Henry Fownes Luttrell (died 1780)

For other people named Henry Luttrell, see Henry Luttrell (disambiguation).

Henry Fownes Luttrell

Henry Fownes Luttrell ( Henry Fownes; c. 1722 – 30 October 1780), of Dunster Castle, Somerset, was High Sheriff of Somerset from 1754 to 1755, and a member of parliament for the borough of Minehead from 1768 to 1774.

Fownes was born into a family belonging to Devon's gentry and led the life of a country squire. In 1747, he married Margaret Luttrell, the heiress of Dunster Castle and added his wife's name to his own to comply with her late father's will. In accordance with the era's laws concerning the property rights of married women, on his marriage he became the legal owner of his wife's property, including not only Dunster Castle, but also the lordships of the manors of Dunster, Heathfield, and Kilton amongst others. The newly named Fownes Luttrell altered the castle considerably, remodelling its interior and park and building the Conygar Tower, a folly in the grounds.
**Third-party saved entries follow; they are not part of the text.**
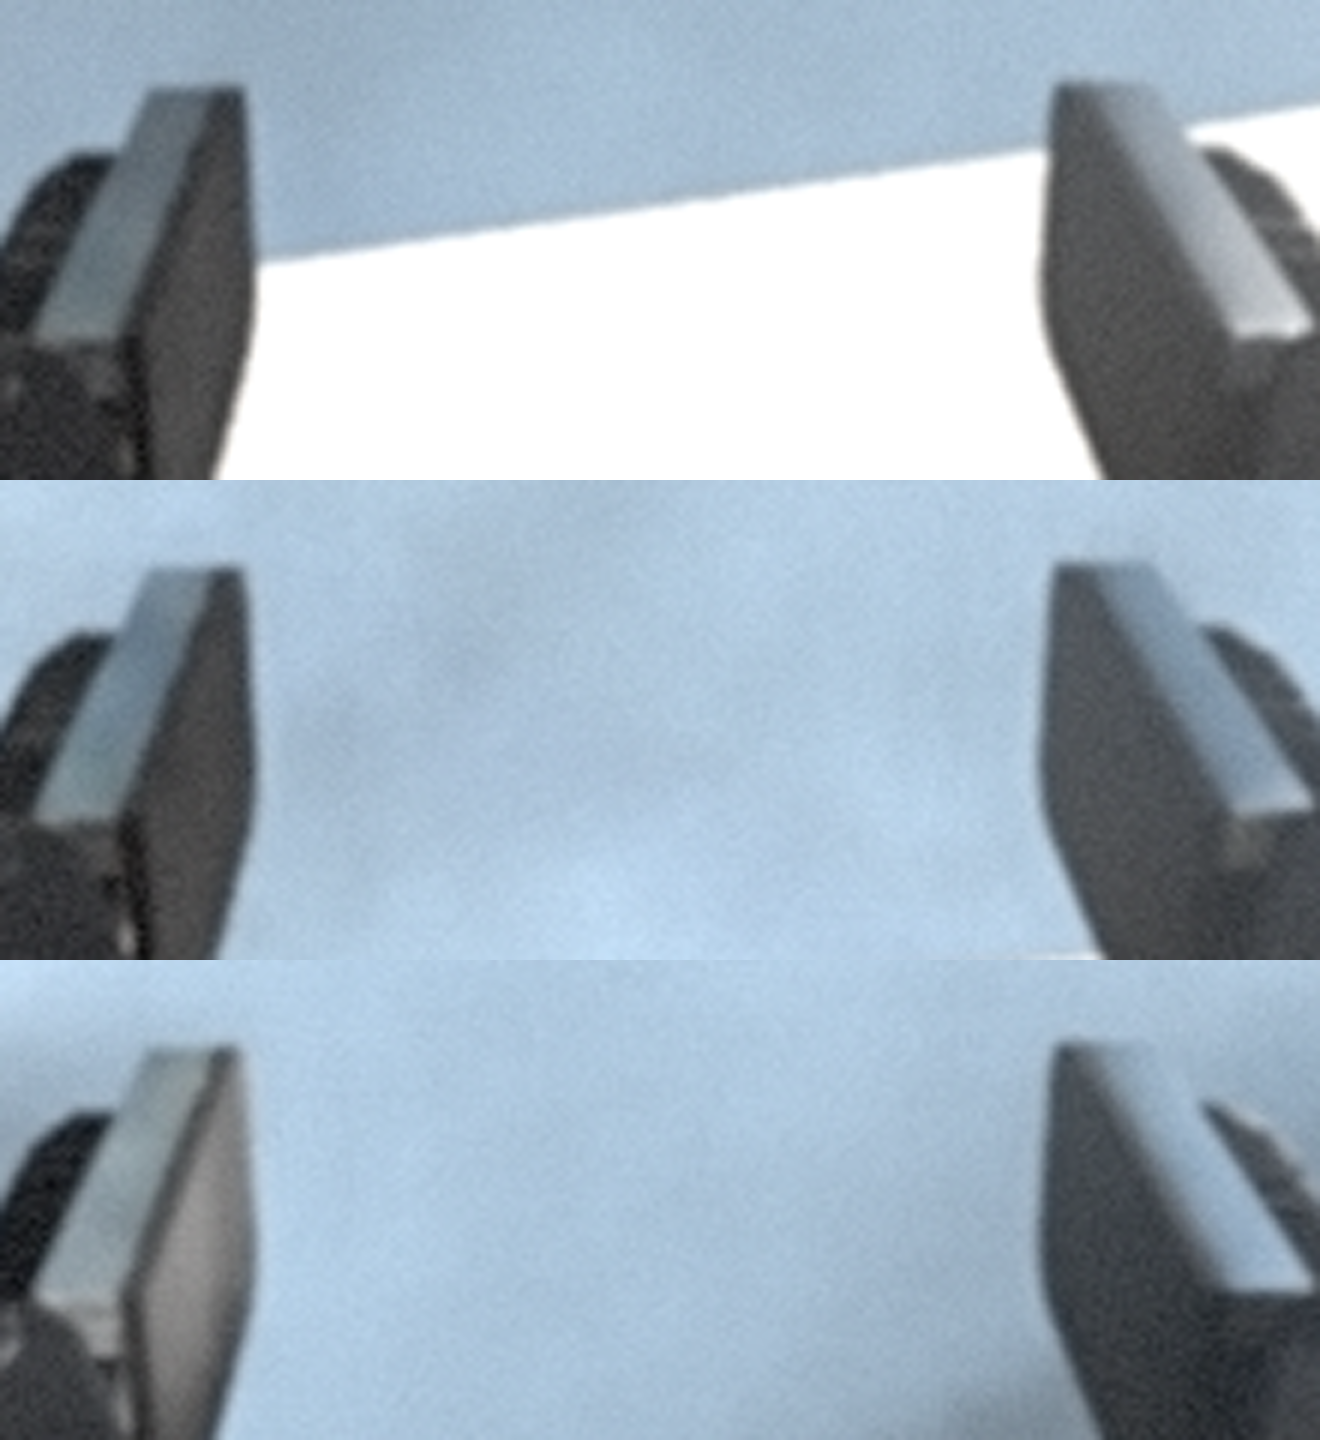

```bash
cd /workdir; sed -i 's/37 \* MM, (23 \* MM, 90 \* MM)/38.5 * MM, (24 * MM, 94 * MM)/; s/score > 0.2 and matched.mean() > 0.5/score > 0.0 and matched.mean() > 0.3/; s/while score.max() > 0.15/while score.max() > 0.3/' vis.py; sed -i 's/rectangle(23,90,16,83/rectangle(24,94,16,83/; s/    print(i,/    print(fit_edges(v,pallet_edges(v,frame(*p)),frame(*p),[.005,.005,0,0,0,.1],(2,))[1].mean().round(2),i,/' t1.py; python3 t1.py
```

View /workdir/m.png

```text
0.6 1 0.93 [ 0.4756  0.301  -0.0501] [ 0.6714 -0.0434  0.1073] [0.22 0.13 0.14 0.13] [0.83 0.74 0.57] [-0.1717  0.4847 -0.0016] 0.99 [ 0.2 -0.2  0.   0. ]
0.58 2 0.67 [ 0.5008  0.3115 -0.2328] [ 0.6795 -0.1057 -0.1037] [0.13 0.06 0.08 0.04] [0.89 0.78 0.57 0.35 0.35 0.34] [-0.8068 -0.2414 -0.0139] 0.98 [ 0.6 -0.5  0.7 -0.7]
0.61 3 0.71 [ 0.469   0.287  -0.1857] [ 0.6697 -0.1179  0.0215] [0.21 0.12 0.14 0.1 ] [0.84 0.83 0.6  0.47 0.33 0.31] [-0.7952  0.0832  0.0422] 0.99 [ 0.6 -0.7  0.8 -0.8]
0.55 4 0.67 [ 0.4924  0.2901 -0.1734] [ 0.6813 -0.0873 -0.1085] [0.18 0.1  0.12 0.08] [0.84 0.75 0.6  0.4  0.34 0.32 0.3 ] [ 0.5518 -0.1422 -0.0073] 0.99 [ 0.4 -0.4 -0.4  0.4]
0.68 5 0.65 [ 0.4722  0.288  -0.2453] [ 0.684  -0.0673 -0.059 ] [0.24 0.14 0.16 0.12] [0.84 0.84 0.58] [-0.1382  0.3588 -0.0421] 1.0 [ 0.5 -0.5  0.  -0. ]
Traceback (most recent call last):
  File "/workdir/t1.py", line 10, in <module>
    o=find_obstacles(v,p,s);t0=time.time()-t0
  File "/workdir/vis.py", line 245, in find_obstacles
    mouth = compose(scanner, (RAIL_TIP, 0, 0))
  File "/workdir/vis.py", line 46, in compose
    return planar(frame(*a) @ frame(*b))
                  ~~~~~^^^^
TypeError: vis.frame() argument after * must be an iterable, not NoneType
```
Following the death of his wife in 1766 he remarried in 1771.

When Fownes Luttrell's candidate for the 1754 election was defeated, he realised that his estate bought him relatively little political power. Frustrated, he set about nursing his interest in the borough. Later, a compromise with a rival landowner placed one of the borough's two parliamentary seats in his pocket. He stood for election in 1768 and was returned with the support of the Government. He was returned again in 1774 alongside his eldest son, John; the Prime Minister was disgruntled that he had not returned his own favoured candidate and Fownes Luttrell resigned on the condition that the Government's candidate would not interfere in the future without his permission. Thenceforth until abolition by the Reform Act of 1832 the borough's parliamentary seats were effectively controlled by his family.

Fownes Luttrell was an inactive politician, and is not known to have spoken or voted in Parliament during the six years he was a member. Instead, he led the life of a country squire, hunting and managing his estates. Fownes Luttrell died in 1780, and his eldest son succeeded to his estates.

Early life and family

Margaret Luttrell (1726–66), Mrs Henry Fownes Luttrell, painted by Richard Phelps

Henry Fownes was born about 1722 or 1723, the eldest son of John Fownes of Kittery Court, Kingswear, Devon, Member of Parliament for Dartmouth, and his wife Anne Maddock, daughter of Samuel Maddock of Tamerton Foliott.[1][2] He matriculated at Queen's College, Oxford, in 1741, but did not take a degree.[3]

On 16 February 1747, Fownes married his second cousin Margaret Luttrell (born 7 February 1726), the daughter and heiress of Alexander Luttrell (1705–1737), MP, whose family had owned Dunster Castle since 1376, by his wife Margaret Trevelyan, daughter of Sir John Trevelyan, 2nd Baronet of Nettlecombe, Somerset.[1][4] According to Sir Henry Maxwell Lyte, the historian of Dunster Castle, "the union proved exceptionally happy and her letters to her husband ... are conceived in the spirit of the sincerest affection." Following his marriage and inheritance not only was he required under the bequest to add to his surname but was also compelled to spend six months of each year at Dunster Castle.[3]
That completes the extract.